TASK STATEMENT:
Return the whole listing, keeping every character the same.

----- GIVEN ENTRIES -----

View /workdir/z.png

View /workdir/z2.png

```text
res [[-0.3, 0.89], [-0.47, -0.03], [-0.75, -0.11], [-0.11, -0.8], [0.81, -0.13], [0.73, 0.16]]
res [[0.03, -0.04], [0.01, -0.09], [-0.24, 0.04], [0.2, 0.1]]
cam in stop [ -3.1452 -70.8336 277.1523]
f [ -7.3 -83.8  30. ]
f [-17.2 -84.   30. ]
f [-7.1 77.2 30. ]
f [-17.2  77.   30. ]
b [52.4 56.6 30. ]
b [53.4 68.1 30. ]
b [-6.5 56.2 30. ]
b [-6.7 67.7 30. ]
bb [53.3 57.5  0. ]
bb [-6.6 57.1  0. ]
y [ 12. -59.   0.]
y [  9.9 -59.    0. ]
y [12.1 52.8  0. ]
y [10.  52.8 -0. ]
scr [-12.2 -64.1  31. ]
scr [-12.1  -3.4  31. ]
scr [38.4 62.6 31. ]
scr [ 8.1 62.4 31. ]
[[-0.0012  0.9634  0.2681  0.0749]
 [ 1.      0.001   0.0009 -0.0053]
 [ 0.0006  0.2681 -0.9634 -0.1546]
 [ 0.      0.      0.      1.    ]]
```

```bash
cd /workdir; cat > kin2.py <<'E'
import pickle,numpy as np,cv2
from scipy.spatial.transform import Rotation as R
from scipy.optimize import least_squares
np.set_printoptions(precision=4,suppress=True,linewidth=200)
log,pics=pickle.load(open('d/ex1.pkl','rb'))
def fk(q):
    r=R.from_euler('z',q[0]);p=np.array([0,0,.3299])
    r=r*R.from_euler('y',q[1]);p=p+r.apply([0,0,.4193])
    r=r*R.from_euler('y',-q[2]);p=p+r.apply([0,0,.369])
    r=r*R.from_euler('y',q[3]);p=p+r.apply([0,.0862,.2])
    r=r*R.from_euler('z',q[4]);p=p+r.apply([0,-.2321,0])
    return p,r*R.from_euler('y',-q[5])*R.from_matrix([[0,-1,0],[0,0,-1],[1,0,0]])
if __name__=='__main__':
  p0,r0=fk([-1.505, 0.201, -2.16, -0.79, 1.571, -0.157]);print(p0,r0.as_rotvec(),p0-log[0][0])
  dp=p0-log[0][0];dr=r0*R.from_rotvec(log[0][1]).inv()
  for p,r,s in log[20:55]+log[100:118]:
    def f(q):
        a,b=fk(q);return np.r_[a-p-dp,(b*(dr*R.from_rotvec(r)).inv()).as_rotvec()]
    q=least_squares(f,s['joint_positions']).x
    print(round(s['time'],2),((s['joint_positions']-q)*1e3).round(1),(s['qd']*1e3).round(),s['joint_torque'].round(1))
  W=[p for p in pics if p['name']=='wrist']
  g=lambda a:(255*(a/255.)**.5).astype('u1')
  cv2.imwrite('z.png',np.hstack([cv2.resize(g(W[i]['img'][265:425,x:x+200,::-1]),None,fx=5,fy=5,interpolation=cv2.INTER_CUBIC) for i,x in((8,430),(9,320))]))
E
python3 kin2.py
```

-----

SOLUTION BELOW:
View /workdir/z.png

View /workdir/z2.png

```text
res [[-0.3, 0.89], [-0.47, -0.03], [-0.75, -0.11], [-0.11, -0.8], [0.81, -0.13], [0.73, 0.16]]
res [[0.03, -0.04], [0.01, -0.09], [-0.24, 0.04], [0.2, 0.1]]
cam in stop [ -3.1452 -70.8336 277.1523]
f [ -7.3 -83.8  30. ]
f [-17.2 -84.   30. ]
f [-7.1 77.2 30. ]
f [-17.2  77.   30. ]
b [52.4 56.6 30. ]
b [53.4 68.1 30. ]
b [-6.5 56.2 30. ]
b [-6.7 67.7 30. ]
bb [53.3 57.5  0. ]
bb [-6.6 57.1  0. ]
y [ 12. -59.   0.]
y [  9.9 -59.    0. ]
y [12.1 52.8  0. ]
y [10.  52.8 -0. ]
scr [-12.2 -64.1  31. ]
scr [-12.1  -3.4  31. ]
scr [38.4 62.6 31. ]
scr [ 8.1 62.4 31. ]
[[-0.0012  0.9634  0.2681  0.0749]
 [ 1.      0.001   0.0009 -0.0053]
 [ 0.0006  0.2681 -0.9634 -0.1546]
 [ 0.      0.      0.      1.    ]]
```

```bash
cd /workdir; cat > kin2.py <<'E'
import pickle,numpy as np,cv2
from scipy.spatial.transform import Rotation as R
from scipy.optimize import least_squares
np.set_printoptions(precision=4,suppress=True,linewidth=200)
log,pics=pickle.load(open('d/ex1.pkl','rb'))
def fk(q):
    r=R.from_euler('z',q[0]);p=np.array([0,0,.3299])
    r=r*R.from_euler('y',q[1]);p=p+r.apply([0,0,.4193])
    r=r*R.from_euler('y',-q[2]);p=p+r.apply([0,0,.369])
    r=r*R.from_euler('y',q[3]);p=p+r.apply([0,.0862,.2])
    r=r*R.from_euler('z',q[4]);p=p+r.apply([0,-.2321,0])
    return p,r*R.from_euler('y',-q[5])*R.from_matrix([[0,-1,0],[0,0,-1],[1,0,0]])
if __name__=='__main__':
  p0,r0=fk([-1.505, 0.201, -2.16, -0.79, 1.571, -0.157]);print(p0,r0.as_rotvec(),p0-log[0][0])
  dp=p0-log[0][0];dr=r0*R.from_rotvec(log[0][1]).inv()
  for p,r,s in log[20:55]+log[100:118]:
    def f(q):
        a,b=fk(q);return np.r_[a-p-dp,(b*(dr*R.from_rotvec(r)).inv()).as_rotvec()]
    q=least_squares(f,s['joint_positions']).x
    print(round(s['time'],2),((s['joint_positions']-q)*1e3).round(1),(s['qd']*1e3).round(),s['joint_torque'].round(1))
  W=[p for p in pics if p['name']=='wrist']
  g=lambda a:(255*(a/255.)**.5).astype('u1')
  cv2.imwrite('z.png',np.hstack([cv2.resize(g(W[i]['img'][265:425,x:x+200,::-1]),None,fx=5,fy=5,interpolation=cv2.INTER_CUBIC) for i,x in((8,430),(9,320))]))
E
python3 kin2.py
```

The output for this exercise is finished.